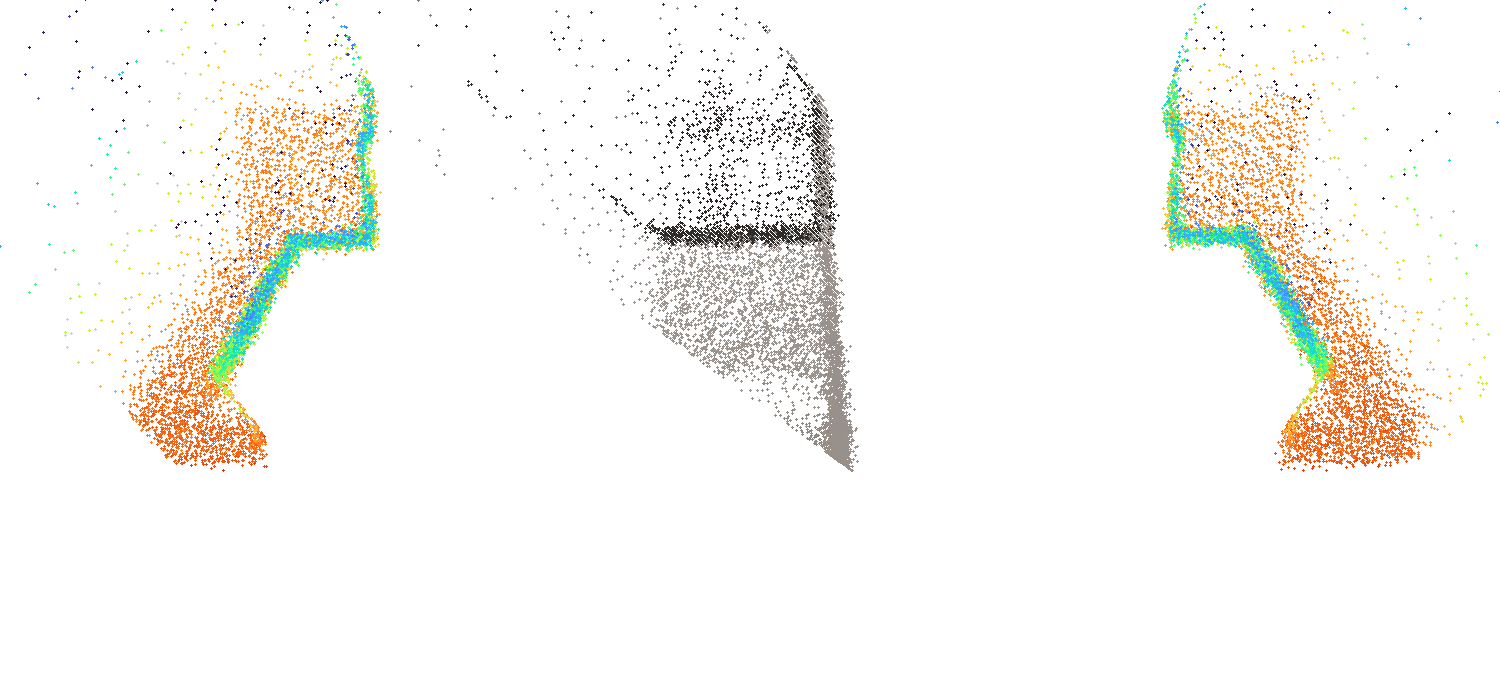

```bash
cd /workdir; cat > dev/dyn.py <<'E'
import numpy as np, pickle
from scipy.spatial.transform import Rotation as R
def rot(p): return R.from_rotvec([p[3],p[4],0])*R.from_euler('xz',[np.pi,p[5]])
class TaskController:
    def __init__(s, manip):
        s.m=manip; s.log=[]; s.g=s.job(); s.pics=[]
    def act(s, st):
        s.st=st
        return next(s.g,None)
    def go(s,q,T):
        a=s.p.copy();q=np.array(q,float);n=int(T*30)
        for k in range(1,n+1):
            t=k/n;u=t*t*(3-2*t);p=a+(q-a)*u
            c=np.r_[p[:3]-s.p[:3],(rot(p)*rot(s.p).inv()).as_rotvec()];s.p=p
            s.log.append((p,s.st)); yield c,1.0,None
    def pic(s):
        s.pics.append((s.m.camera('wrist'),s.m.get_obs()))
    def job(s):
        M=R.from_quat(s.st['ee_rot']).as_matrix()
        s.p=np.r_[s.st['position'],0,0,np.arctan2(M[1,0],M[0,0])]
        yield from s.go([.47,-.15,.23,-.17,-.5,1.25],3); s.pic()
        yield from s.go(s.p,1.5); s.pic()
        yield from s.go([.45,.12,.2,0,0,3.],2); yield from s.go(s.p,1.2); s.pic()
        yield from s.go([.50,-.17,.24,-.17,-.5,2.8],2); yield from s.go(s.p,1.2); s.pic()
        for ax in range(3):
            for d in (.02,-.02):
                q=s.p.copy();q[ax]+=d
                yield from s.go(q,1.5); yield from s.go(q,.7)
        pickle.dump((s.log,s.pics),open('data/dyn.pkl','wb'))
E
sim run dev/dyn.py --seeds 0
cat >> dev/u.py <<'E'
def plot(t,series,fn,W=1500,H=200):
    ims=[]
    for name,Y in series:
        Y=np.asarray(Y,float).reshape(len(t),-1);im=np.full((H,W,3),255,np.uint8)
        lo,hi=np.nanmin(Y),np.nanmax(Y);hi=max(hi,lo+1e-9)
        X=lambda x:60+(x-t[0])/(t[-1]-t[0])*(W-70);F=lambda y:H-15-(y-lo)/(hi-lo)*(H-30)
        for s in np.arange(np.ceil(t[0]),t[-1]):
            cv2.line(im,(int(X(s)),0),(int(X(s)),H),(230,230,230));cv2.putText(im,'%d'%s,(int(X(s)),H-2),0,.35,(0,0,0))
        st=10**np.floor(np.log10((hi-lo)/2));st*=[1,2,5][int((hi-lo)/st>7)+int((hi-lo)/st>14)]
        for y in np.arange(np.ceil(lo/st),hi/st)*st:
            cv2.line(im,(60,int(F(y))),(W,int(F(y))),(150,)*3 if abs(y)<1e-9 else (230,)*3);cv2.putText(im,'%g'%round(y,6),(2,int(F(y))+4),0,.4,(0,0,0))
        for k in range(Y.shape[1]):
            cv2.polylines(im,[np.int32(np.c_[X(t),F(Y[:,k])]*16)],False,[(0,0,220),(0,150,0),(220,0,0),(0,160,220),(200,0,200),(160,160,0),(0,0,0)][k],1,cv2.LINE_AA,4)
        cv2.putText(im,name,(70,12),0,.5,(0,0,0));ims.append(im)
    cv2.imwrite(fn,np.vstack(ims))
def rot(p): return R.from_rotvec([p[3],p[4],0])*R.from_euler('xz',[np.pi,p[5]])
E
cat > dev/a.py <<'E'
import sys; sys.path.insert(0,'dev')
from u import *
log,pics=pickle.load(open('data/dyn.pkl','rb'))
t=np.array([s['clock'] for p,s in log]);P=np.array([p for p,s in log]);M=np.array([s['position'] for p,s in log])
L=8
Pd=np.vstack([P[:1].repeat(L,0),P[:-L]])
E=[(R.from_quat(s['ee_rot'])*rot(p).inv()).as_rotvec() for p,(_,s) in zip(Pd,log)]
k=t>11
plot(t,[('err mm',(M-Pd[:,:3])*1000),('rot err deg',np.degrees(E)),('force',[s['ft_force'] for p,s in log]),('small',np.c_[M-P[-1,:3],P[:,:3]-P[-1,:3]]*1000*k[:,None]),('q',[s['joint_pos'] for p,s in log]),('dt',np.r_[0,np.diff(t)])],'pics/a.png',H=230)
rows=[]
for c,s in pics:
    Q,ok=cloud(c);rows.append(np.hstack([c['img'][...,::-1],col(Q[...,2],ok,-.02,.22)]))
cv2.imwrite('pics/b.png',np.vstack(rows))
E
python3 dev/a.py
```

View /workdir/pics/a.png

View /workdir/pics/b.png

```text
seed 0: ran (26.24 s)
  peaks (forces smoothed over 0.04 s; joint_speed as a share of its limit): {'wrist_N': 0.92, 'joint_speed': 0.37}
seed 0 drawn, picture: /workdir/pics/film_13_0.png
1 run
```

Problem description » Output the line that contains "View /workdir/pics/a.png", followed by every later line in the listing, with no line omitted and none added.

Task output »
View /workdir/pics/a.png

View /workdir/pics/b.png

```text
seed 0: ran (26.24 s)
  peaks (forces smoothed over 0.04 s; joint_speed as a share of its limit): {'wrist_N': 0.92, 'joint_speed': 0.37}
seed 0 drawn, picture: /workdir/pics/film_13_0.png
1 run
```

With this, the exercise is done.